Les médias ont trop souvent tendance à décrire la violence au sein des couples comme un «excès amoureux», ou le résultat de la «passion amoureuse», ce qui contribue à minimiser ou romantiser ces violences.  Les mots tuent compile les articles problématiques sur le sujet afin de «dénoncer le traitement journalistique des violences faites aux femmes».

5. la violence conjugale est punie par la loi

La peine encourue pour des violences ayant entraîné une incapacité totale de travail inférieure ou égale à huit jours est de trois ans d’emprisonnement et 45.000 euros d’amende.
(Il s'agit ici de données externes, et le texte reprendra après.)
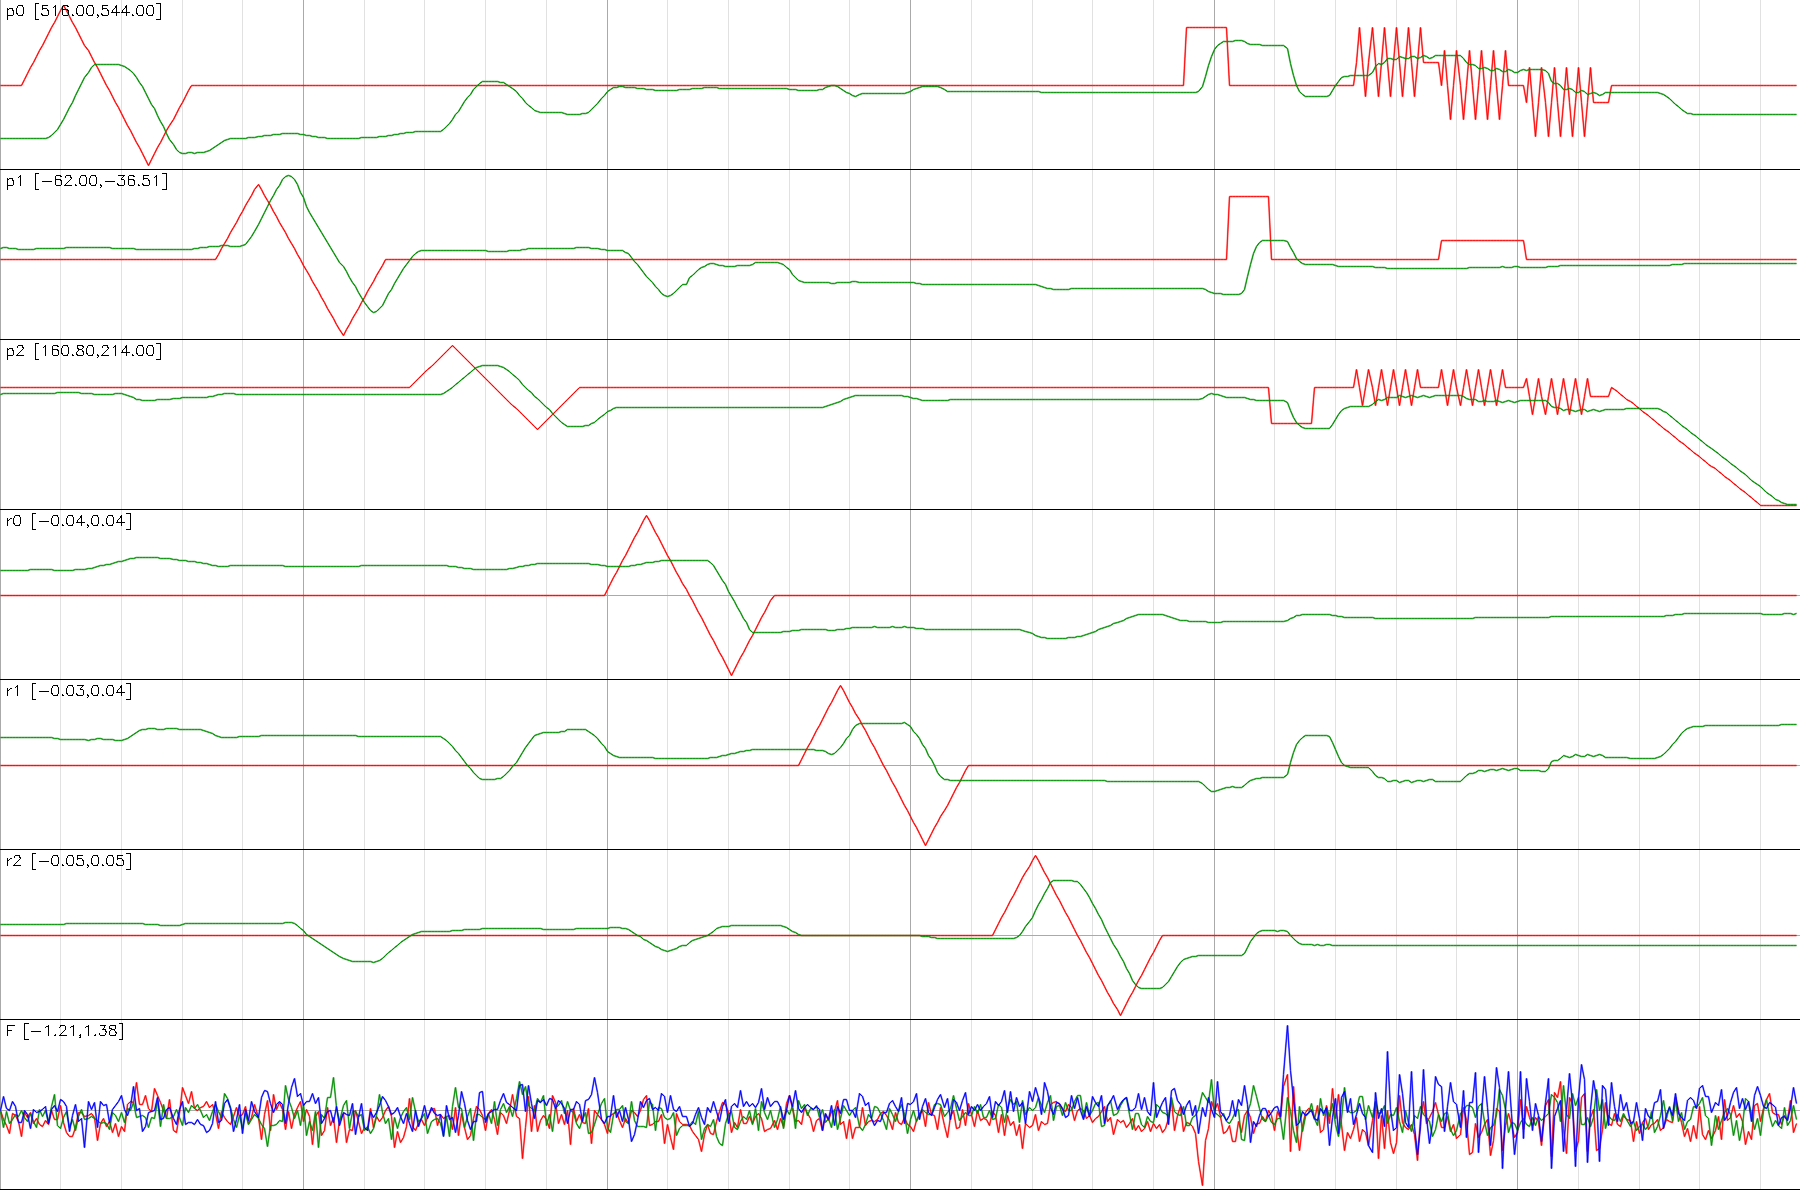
Elle est de cinq ans d’emprisonnement et 75.000 euros d’amende pour plus de huit jours d’ITT. Le harcèlement moral est puni de trois à cinq ans d’emprisonnement et de 45.000 à 75.000 euros d’amende.

Ce tableau résume les peines encourues selon les infractions.

6. en aucun cas, ce n’est la « faute » de la victimes

Les victimes peuvent avoir tendance à culpabiliser. Par ailleurs, leur entourage ou la société peuvent également contribuer à les faire se sentir mal. Le site stop-violences-femmes.gouv.fr rappelle : «Vous n’êtes pas responsable des actes de votre partenaire ou ex-partenaire. Quelles que soient ses explications et justifications, il n’a pas le droit de vous agresser. Il est seul responsable de ses actes de violences qui sont punis par la loi.»